Until last year, Drexel and Academy Securities of New York were the only broker-dealers owned by disabled veterans that routinely served as co-managers on CMBS offerings. A third, Bancroft Capital of Fort Washington, Pa., came on the scene in December and has been tapped as co-manager on three private-label CMBS deals so far. AmeriVet became the fourth contender when it was approved by FINRA in January as an institutional broker-dealer.

 All four shops put a heavy focus on employing veterans and training them for careers on Wall Street. CMBS issuers are generally eager to include such firms in their new-issue syndicates so they can show support for veterans and employee diversity. It can also help them reach investors that typically aren’t pursued by the biggest dealers.

“Founded in 1994 by chief executive Elton Johnson Jr., AmeriVet has been a FINRA-certified retail brokerage, selling securities to mom-and-pop investors.
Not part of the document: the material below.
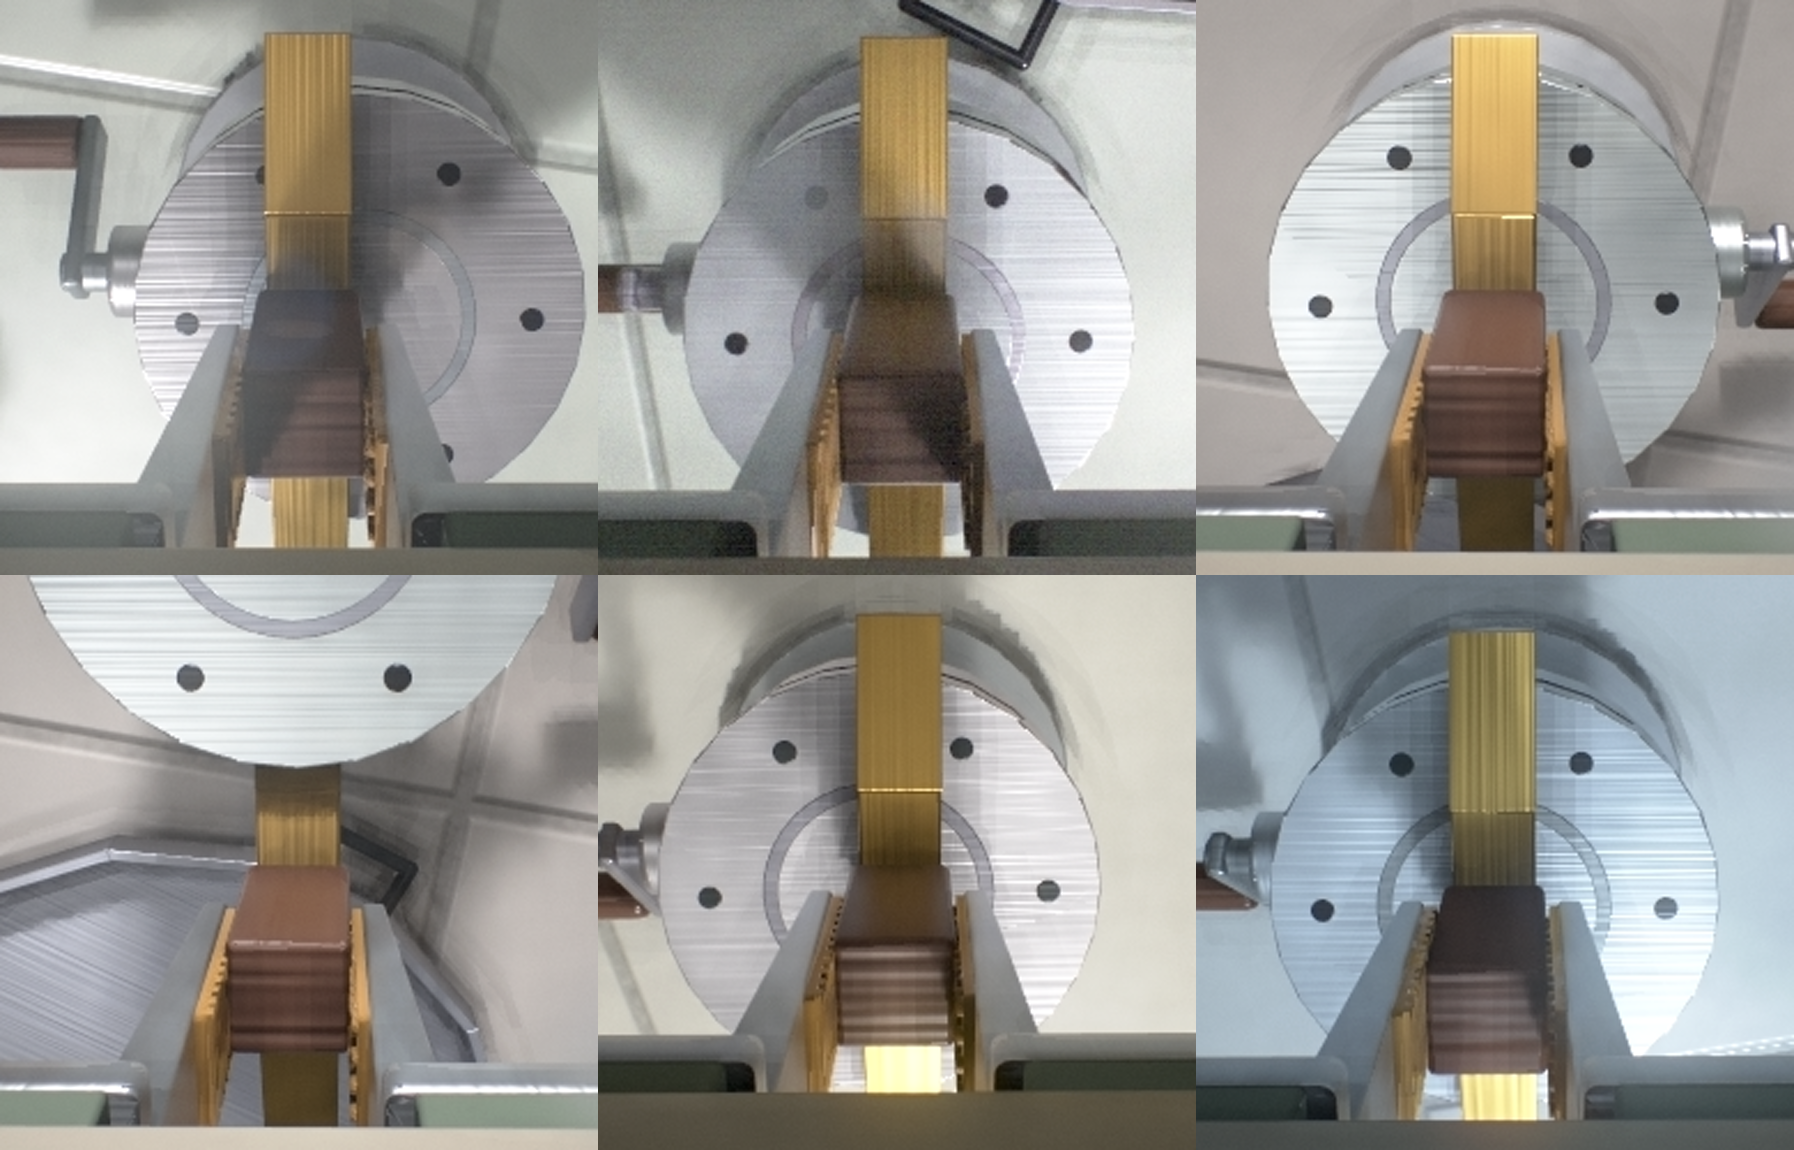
Its new FINRA designation coincided with a $7 million infusion of capital from South Street Securities, a New York brokerage that concentrates on repurchase financing.”

“AmeriVet has tripled in the size of its staff over the last year or so, and plans to add four more sales-and-distribution pros to its 10-member roster over the next two months, said fixed-income chief Patrick Perdue, an Academy alumnus. The recruits, with 5-10 years of experience, would work on a variety of offerings, including agency and private-label CMBS, residential MBS, municipal-bond issues and corporate-bond placements.”

Drexel entered the CMBS sector in 2012, followed by Academy in 2015. They led a Commercial Mortgage Alert ranking that gave full credit to all members of underwriting syndicates on global CMBS offerings that priced in 2018. Drexel co-managed $36.9 billion of last year’s transactions, while Academy worked on $34.9 billion of deals. Bancroft ranked 21st with one assignment on a $796.8 million transaction.

Academy still led the pack in the first quarter, with $7.1 billion of mandates. Drexel slipped to third place, filling that role on $6.5 billion of deals. Bancroft moved up to 18th place as of March 30th, after working on $402.8 million of first-quarter offerings.